What a woman REALLY means!!

by crazyblondeb 21 Replies latest jw friends

  • crazyblondeb
    crazyblondeb

    I will be VERY honest and say, "I currently do all of these things"!!
    :)

    1.) FINE: This is the word women use to end an argument when they are
    right and you need to shut up.

    2.) Five Minutes: If she is getting dressed, this means a half an hour.
    Five Minutes is only five minutes if you have just been given five more
    minutes to watch the game before helping around the house.

    3.) Nothing: This is the calm before the storm. This means something,
    and you should be on your toes. Arguments that begin with nothing
    usually end in fine.

    4) Go Ahead: This is a dare, not permission. Don't Do It!

    5) Loud Sigh: This is actually a word, but is a non-verbal statement
    often misunderstood by men. A loud sigh means she thinks you are an
    idiot and wonders why she is wasting her time standing here and arguing
    with you about nothing. (Refer back to #3 for the meaning of nothing.)

    6.) That's Okay: This is one of the most dangerous statements a women
    can make to a man. That's okay means she wants to think long and hard
    before deciding how and when you will pay for your mistake.

    7.) Thanks: A woman is thanking you, do not question or faint. Just
    say "you're welcome".

    8.) Whatever: Is a women's way of saying F--- YOU!

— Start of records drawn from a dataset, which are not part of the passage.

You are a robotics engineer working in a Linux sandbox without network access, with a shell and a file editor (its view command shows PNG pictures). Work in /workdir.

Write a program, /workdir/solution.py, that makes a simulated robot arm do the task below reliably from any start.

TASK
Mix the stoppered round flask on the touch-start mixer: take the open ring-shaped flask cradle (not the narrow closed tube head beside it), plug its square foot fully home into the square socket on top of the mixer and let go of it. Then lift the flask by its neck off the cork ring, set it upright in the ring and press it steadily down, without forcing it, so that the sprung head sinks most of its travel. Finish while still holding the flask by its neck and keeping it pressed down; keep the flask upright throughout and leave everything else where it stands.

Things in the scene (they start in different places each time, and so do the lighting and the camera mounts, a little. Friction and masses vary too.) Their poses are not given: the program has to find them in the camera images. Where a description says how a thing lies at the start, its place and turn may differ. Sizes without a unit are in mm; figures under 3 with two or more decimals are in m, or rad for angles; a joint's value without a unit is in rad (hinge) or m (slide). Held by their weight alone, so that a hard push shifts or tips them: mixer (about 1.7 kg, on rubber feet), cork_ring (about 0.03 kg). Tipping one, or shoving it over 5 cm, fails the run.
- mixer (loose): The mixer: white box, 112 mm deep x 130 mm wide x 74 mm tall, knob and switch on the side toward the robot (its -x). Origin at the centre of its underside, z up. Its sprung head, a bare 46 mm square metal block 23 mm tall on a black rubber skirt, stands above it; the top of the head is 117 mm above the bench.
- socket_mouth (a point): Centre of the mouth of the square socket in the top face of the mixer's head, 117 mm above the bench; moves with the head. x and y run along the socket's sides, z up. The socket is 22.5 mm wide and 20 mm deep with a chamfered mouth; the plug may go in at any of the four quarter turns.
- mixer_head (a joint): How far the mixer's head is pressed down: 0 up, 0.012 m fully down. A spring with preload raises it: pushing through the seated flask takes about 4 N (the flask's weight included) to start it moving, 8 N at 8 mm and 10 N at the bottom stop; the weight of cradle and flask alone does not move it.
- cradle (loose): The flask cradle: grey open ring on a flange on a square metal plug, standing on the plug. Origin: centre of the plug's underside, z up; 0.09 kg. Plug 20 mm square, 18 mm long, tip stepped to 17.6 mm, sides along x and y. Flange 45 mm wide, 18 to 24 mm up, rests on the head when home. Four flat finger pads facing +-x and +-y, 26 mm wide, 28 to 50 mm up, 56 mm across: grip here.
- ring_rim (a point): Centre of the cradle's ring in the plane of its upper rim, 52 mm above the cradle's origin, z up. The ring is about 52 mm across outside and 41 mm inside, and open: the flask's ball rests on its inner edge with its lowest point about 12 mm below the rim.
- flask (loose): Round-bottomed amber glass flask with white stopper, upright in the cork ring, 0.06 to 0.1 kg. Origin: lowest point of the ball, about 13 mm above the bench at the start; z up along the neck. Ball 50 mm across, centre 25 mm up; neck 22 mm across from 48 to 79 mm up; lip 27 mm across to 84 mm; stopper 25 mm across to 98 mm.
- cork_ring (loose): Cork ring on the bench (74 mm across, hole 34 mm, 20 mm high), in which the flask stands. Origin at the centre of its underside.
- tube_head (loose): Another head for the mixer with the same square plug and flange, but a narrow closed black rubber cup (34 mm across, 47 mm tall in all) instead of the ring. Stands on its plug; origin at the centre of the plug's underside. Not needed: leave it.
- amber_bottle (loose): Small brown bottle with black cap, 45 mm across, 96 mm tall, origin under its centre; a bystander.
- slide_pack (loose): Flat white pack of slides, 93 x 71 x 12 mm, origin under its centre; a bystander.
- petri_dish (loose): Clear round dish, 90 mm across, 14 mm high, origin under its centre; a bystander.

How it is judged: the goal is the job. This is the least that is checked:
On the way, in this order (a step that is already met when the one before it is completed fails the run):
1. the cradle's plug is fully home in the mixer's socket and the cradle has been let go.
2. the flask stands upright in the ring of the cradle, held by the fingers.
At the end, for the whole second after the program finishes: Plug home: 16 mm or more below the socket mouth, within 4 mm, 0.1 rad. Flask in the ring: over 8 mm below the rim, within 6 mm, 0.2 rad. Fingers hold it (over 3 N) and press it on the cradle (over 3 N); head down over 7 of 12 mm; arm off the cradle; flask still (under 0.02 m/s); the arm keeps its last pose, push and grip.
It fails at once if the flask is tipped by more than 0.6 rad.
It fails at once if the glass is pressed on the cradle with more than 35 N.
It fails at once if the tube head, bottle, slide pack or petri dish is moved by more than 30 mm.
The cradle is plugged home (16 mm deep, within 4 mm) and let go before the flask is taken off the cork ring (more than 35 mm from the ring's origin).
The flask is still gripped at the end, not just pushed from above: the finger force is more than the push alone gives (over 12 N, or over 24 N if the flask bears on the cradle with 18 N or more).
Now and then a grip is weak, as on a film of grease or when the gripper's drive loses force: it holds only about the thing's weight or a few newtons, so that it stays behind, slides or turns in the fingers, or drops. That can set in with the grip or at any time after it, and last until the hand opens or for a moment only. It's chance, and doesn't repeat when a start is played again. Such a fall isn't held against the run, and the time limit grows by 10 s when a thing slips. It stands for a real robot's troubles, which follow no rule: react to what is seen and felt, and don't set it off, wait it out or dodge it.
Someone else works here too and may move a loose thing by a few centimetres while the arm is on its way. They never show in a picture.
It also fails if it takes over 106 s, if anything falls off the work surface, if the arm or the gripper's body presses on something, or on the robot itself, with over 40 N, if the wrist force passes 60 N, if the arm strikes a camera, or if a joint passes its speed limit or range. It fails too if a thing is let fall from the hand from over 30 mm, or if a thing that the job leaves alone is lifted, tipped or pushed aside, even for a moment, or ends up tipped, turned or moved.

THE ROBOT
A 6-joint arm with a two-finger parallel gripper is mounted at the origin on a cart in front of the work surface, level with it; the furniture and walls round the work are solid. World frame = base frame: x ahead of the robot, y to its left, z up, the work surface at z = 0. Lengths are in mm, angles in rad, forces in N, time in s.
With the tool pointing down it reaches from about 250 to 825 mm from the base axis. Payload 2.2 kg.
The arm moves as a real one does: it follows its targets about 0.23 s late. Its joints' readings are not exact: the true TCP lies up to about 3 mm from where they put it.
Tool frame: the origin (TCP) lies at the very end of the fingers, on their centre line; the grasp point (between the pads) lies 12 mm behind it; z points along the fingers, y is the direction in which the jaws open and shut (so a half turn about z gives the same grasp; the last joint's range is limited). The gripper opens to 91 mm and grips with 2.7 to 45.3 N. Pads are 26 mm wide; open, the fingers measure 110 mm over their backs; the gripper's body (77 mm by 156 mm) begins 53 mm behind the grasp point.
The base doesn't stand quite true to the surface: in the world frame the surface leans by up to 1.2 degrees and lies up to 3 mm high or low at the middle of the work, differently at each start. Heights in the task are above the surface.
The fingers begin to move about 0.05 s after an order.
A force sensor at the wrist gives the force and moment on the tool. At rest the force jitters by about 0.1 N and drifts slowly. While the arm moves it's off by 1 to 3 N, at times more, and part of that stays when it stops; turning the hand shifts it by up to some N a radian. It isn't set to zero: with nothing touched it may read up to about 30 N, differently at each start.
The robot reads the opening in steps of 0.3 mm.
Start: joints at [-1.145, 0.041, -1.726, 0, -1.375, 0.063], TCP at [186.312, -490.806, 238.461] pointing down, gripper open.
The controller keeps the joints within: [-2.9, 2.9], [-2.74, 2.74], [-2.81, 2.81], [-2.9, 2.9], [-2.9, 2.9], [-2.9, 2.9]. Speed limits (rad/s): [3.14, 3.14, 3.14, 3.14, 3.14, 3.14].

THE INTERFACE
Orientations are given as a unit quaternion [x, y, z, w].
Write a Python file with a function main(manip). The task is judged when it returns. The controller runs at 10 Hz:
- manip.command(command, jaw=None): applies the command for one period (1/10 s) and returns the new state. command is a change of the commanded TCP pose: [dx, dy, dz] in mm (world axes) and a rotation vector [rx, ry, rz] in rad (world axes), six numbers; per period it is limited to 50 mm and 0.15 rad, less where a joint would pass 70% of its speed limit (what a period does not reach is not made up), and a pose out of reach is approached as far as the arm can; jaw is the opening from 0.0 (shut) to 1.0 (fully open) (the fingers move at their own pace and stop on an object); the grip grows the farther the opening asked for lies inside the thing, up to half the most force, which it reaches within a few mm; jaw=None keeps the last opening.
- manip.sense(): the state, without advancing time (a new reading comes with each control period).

    9.) Don't worry about it, I got it: Another dangerous statement,
    meaning this is something that a woman has told a man to do several
    times, but is now doing it herself. This will later result in a man
    asking, "What's wrong", for the woman's response refer to # 3.

    .

  • avidbiblereader
    avidbiblereader

    So does this mean that

    Black is White

    White is Black

    And nothing is Transparent

    abr

  • wozadummy
    wozadummy

    Ah this is what makes women so alluring ,imagine if women were'nt like this we'd all be watching football or be gay!

  • RAF
    RAF

    Well what I say means what I say
    but I guess sometimes people think it means something else
    That's when I wonder how to say what I want to say but I don't bother that much on it because most of the time they'll have an idea of that is was very clear and just meant what I've said (and any repeat will be a reminder)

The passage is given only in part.